How Money Affects Morality

Throughout time and history, money has been a symbol of social power. Though its form has constantly been changing, the function stayed the same. The duality of money and its effect on people is the topic of many debates.

On the one hand, money is seen as something that helps people to progress and develop. On the other hand, it’s also true that the pursuit of money affects people’s thoughts and judgments in the following negative ways:

  • It clouds one’s moral judgment. The sense of power that comes with money can often make people less perceptive of others’ needs.
  • It reduces empathy. Studies (such as the one presented in the article How Money Changes the Way You Think and Feel) have shown that individuals with higher income are less perceptive of other people’s emotions. Lack of social vulnerability and experience doesn’t allow them to relate to others fully.
  • It leads to dissatisfaction. Sometimes even if a person has money, they might never feel like it’s enough. When someone always strives for more, it leads them to continuous dissatisfaction and affects their mental health.
  • It may become an addiction. The pursuit of wealth can turn into an obsession. That addiction comes from the pleasant feeling a person gets after they receive or spend money.

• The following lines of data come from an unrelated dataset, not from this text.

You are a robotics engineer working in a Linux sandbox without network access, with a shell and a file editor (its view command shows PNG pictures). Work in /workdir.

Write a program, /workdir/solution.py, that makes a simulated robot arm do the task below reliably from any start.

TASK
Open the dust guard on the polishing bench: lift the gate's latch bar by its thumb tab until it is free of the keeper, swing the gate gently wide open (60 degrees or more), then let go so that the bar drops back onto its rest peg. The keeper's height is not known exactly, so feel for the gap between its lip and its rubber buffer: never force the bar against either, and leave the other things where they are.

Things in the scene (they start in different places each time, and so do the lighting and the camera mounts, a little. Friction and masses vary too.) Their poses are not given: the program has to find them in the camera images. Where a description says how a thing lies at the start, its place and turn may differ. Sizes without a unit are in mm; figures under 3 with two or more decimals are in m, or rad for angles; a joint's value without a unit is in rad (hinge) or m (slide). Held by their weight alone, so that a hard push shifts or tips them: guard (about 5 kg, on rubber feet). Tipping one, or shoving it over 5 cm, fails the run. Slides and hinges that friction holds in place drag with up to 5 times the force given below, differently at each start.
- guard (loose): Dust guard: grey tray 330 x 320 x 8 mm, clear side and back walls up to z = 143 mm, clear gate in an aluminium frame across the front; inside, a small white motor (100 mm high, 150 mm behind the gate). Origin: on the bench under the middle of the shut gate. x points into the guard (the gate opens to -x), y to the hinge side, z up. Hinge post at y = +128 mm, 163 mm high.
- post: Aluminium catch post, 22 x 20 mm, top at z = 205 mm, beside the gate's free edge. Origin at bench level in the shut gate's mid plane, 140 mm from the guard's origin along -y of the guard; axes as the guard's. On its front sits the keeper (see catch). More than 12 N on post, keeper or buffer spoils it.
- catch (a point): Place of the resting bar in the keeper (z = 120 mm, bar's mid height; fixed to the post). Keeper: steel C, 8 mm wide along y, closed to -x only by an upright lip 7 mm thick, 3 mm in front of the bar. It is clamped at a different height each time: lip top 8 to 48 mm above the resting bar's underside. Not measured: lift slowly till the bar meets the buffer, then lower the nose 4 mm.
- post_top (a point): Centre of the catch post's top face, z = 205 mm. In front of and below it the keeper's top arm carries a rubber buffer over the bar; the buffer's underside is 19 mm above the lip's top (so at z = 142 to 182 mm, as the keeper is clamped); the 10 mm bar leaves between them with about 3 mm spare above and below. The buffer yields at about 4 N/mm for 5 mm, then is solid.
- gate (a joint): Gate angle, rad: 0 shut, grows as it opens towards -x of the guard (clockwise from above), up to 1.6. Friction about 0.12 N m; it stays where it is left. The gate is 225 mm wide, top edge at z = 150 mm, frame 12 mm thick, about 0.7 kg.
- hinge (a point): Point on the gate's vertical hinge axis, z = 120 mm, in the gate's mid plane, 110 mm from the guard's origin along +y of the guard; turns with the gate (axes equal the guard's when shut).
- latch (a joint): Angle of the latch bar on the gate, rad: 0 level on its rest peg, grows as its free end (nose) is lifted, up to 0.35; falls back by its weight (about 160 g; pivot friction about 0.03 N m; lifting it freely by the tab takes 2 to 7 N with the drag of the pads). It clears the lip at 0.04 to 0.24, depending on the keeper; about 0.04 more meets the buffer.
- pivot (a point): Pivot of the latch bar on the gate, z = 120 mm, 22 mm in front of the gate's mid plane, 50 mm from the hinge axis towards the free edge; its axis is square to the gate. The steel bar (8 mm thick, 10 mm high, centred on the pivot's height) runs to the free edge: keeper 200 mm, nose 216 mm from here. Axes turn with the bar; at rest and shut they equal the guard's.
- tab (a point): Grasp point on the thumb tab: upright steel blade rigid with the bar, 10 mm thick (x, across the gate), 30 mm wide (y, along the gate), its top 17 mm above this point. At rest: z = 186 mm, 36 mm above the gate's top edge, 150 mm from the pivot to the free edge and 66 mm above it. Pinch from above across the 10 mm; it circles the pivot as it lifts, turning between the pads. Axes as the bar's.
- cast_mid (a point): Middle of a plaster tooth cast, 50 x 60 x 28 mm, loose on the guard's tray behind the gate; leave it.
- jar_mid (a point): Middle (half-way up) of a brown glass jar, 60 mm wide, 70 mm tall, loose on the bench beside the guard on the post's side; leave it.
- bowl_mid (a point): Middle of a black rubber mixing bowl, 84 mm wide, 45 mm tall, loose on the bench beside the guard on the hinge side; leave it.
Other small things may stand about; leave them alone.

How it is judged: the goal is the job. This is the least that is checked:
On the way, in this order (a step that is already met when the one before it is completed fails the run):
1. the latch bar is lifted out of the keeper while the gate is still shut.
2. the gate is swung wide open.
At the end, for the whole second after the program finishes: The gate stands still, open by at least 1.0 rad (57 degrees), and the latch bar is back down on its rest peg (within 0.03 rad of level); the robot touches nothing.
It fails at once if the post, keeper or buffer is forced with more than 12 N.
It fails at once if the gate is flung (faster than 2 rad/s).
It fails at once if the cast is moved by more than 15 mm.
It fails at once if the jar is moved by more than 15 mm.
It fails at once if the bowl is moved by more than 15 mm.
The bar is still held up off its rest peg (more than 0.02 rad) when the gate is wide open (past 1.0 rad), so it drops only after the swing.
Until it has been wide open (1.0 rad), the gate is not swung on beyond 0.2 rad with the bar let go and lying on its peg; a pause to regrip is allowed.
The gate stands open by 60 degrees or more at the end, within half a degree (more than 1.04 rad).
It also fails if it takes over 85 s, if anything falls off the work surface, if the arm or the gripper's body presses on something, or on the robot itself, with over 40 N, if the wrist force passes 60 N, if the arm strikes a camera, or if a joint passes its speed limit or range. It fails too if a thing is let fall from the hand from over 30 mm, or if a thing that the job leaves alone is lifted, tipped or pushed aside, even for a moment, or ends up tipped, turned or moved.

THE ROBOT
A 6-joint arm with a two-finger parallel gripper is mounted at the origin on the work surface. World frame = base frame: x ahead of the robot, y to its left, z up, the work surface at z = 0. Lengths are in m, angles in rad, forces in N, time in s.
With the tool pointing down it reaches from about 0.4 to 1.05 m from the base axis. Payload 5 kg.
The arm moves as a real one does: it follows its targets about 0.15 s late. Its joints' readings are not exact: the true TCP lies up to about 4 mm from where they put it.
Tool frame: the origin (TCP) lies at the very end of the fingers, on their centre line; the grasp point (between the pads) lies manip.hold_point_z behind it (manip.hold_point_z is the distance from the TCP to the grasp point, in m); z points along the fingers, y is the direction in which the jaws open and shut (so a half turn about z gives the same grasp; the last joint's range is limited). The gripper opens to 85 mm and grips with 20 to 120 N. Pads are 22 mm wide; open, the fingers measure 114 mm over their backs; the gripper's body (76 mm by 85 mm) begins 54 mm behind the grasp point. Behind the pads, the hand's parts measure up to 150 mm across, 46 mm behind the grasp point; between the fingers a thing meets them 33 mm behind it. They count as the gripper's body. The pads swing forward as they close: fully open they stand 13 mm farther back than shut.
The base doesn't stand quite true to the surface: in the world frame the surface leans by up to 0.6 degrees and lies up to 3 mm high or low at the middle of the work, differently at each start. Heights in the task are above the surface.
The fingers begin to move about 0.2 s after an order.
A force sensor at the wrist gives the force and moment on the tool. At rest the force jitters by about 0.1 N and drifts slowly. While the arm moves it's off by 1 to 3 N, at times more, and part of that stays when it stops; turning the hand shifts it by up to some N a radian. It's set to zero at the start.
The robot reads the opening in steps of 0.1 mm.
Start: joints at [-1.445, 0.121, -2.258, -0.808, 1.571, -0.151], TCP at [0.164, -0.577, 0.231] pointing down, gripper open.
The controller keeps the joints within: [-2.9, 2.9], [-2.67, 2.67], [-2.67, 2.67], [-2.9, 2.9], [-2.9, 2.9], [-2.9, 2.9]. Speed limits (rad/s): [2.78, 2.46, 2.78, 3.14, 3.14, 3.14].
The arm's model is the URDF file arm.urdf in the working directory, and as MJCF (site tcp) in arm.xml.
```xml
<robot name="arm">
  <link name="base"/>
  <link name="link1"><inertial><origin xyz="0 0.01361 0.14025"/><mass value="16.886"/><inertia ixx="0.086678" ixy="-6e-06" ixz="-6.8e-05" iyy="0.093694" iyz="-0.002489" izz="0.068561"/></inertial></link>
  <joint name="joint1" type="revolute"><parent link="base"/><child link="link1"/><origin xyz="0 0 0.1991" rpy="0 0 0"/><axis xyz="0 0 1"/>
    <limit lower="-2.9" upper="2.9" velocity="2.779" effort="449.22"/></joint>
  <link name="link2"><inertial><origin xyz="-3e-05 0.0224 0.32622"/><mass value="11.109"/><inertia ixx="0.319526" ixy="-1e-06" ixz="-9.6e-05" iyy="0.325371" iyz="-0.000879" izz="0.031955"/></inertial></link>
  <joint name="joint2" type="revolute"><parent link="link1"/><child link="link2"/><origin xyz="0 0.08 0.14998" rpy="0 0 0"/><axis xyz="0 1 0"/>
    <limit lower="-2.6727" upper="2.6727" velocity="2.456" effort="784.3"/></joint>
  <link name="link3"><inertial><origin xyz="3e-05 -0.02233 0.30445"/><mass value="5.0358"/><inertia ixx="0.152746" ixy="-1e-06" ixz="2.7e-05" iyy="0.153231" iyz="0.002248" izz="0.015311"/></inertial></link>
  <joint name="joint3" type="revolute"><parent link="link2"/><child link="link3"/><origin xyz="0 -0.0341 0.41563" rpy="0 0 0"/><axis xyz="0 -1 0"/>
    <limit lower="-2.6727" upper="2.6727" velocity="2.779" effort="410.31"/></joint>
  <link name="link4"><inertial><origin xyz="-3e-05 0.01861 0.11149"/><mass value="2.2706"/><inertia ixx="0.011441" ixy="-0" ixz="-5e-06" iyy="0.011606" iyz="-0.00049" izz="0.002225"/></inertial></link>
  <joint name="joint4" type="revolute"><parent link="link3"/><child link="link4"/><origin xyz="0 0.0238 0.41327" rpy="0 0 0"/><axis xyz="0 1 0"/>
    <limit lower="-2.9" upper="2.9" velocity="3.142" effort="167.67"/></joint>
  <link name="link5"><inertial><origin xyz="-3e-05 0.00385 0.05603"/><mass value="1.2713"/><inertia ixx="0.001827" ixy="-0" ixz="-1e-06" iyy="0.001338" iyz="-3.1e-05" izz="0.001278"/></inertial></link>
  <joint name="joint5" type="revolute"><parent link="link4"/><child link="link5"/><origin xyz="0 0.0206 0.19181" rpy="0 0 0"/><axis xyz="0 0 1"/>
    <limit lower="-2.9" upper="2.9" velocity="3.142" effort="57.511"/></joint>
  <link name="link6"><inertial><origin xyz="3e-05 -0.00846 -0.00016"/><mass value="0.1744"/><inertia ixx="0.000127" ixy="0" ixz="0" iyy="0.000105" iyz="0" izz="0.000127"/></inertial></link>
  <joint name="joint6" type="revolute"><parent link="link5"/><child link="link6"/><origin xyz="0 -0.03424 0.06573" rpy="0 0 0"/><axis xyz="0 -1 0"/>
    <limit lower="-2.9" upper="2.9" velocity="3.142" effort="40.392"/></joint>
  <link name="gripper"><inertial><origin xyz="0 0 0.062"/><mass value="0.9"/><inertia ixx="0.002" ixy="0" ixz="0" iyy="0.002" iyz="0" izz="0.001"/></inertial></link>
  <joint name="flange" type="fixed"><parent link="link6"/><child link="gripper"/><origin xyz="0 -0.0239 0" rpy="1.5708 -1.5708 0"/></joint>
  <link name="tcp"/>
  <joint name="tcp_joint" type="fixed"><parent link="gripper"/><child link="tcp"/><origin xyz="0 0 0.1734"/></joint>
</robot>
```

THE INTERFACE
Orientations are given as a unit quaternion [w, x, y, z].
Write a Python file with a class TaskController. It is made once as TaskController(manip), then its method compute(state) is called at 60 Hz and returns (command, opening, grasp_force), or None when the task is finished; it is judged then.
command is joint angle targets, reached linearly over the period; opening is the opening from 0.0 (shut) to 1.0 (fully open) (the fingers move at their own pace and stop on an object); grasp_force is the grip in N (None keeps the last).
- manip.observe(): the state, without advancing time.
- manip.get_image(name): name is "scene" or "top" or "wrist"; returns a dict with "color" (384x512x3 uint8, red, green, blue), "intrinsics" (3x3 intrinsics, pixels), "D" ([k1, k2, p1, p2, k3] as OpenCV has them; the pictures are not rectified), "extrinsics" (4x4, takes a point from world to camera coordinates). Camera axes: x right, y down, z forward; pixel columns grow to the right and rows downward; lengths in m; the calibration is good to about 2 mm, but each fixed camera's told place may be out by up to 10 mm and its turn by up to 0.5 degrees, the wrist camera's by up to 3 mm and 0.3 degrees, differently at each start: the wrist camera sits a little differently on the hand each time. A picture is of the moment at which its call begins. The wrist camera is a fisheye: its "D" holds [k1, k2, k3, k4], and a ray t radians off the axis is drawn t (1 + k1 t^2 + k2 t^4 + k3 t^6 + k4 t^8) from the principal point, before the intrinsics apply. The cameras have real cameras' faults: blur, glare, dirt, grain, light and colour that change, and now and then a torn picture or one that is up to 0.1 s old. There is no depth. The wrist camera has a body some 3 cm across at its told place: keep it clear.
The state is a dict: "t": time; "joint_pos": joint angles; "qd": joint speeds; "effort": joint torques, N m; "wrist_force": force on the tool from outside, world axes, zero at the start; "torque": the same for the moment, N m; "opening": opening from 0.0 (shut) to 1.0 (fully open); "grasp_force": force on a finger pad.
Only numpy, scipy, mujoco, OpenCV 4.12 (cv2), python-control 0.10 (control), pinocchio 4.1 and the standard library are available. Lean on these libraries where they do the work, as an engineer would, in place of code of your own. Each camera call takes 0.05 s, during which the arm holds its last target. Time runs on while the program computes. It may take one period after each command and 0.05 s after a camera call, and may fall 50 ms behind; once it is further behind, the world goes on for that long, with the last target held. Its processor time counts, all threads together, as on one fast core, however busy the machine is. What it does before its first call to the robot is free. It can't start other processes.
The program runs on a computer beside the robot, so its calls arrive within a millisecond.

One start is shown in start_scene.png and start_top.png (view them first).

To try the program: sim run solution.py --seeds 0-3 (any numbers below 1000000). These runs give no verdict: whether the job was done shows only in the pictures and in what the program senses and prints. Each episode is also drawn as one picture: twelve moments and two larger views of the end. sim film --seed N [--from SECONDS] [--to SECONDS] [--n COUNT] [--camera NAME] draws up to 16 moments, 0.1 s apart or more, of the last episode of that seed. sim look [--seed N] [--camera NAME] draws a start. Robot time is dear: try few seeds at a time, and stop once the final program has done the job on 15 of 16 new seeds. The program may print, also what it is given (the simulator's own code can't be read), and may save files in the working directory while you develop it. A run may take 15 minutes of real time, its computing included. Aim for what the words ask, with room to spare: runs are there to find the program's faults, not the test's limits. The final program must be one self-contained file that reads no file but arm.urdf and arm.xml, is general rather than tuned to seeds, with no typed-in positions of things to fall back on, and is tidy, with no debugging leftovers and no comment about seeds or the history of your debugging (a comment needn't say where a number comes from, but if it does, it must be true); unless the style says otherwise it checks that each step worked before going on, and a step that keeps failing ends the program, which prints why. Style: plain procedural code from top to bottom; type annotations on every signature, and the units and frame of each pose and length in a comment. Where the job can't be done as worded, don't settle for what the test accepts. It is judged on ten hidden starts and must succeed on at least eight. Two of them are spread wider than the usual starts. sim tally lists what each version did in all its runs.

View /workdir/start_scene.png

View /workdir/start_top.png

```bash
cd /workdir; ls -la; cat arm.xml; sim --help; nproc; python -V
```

There is a saying that goes, “money is the root of all evil.” Though the statement might be true to a certain extent, usually it is not the money but our attitude towards it that causes serious problems. Money shouldn’t be used as a symbol of power but instead should be used wisely so that everyone can lead a fulfilling life.

A lot of works that explore the theme of money serve as social criticism. They criticize phenomena such as greed, materialism, power, love, and the American dream.

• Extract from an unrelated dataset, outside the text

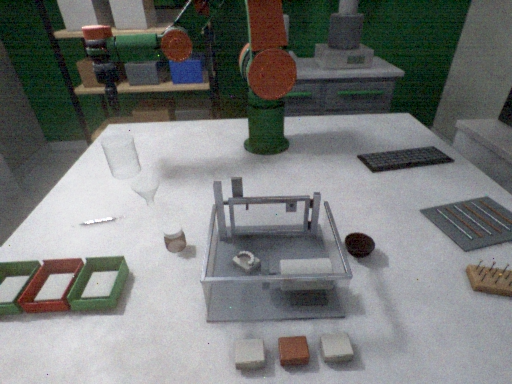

The picture enumerates the concepts criticized in stories about money.

The discussion about money brings up many interesting questions, and it lets authors ponder different ideas.

Themes about Money and Greed

Greed is an overly strong desire to possess something. If a person is greedy for money, they care too much about their possessions and want to own more even if they already have enough. Greed is considered a negative quality, and it can be expressed in different ways.

When someone’s greed turns into addiction, it hurts the person and the ones around them. For instance, someone’s greed can deprive others of their essential needs. John Steinbeck’s The Pearl is an excellent example of a novella that reflects on the idea of greed. It is a story of a man who becomes corrupt due to his sudden experience of wealth, and he turns on his loved ones.

Materialism Theme

Materialism is an attitude that gives particular importance to material goods. It’s usually associated with being manipulative, competitive, and lacking empathy. Such behavior isn’t appreciated by most people but is encouraged by the capitalistic systems.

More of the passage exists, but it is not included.